July 01, 2002
when did food get so complicated?

Remember when you could just sit down to a meal and eat it and not have to worry about it? I know there was a time like that, I just can't recall it anymore. The term "comfort food" seems to be slipping fast from our vocabularies, morphing into "foods to be feared" - and this can't be a good thing.

In the past 5 days I've seen three articles that up the ante on eating. Maybe we should be trying to figure out a way to just not eat...take a pill for our meals...except that more and more research says we need to eat foods in their natural state to get the benefit of vitamins. Or maybe not. Read on.

Today in the New York Times there's a brief article on ground beef being recalled due to possible e. coli contamination. I have a mixed reaction to this report. On the one hand, I am tempted to go check the ground beef in my freezer to see if it has the number on it mentioned in the report. On the other hand, I think we've all gotten used to the feeling that eating ground beef in any form is a new way of playing Russian Roulette.
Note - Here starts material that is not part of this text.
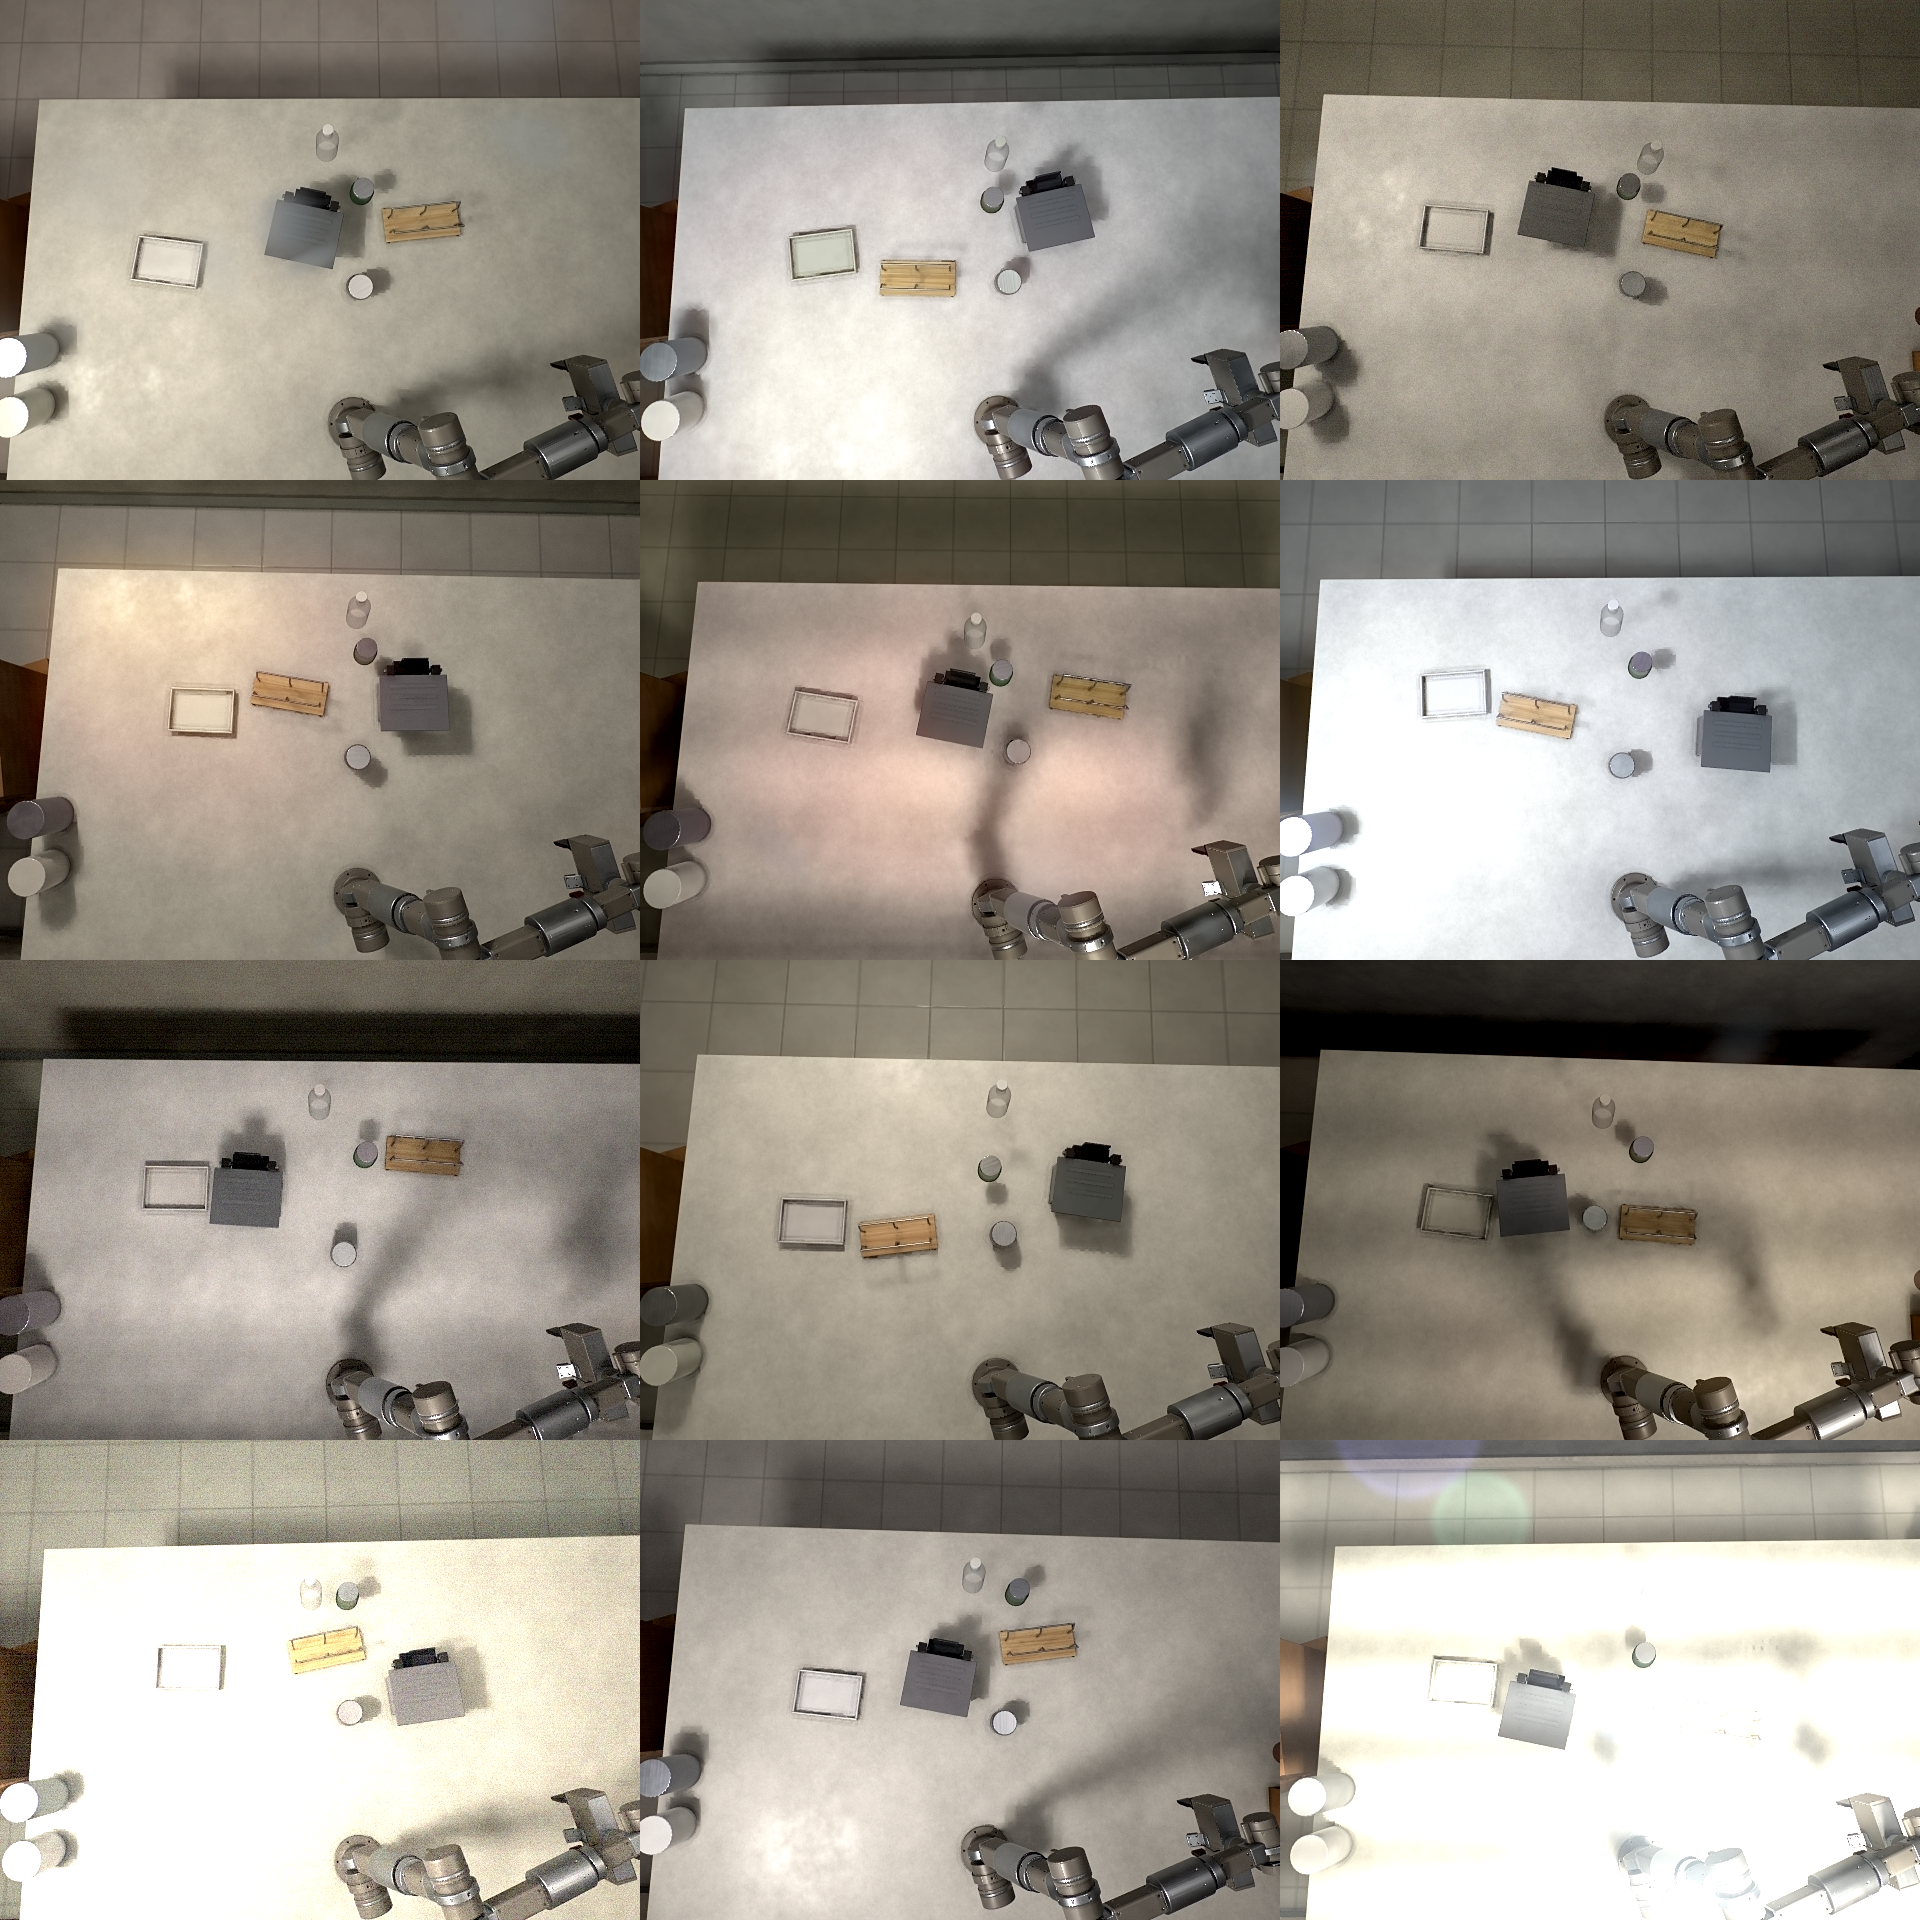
We either have to cook the heck out of ground beef until it has no taste, or we get to think about e. coli, and mad cow disease, while munching on our burgers.

On June 27th there was a report on MSNBC.com and other places, about the concern over something called "acrylamides" (found in fried foods and starchy foods) which may cause cancer. This category covers everything from french fries (a staple in the American diet) to cereals to breads baked at high temperatures. There was actually a UN-sponsored meeting on this, which basically boiled down to the experts saying they didn't know how serious it was, but that it was in fact serious, and we should most likely be concerned, but they weren't sure exactly what foods we should be concerned about...and I'm left thinking "What?? So what do I do with this information?" I get fairly fed up with these kinds of reports. If they don't have any real info, then why report on it at all? I mean really, it can't help our digestion any to think that the potato chips we're eating in front of the TV may be causing cancer with every bite. That kind of stress can't be good for us. Why do they put out partial info like this? A warning isn't a real warning with so little information.

And then there was the MSNBC.com June 28th article on orange juice. For years there have been articles telling us how we need to eat foods in their natural state. So of course, when juice companies began packaging fresh orange juice in cartons, a lot of us starting buying it that way...because it had to be healthier, right? Wrong. Now they tell us that the frozen orange juice is waayyy healthier in terms of the amount of vitamin C you get from frozen juice. So I get to look back over my orange juice consumption for the past several years and think how dumb was I to fall for the "buy fresh not frozen" concept. All that orange juice I drank thinking I was getting the best vitamin-bang for the buck, and lo, I now discover I got much less than I thought.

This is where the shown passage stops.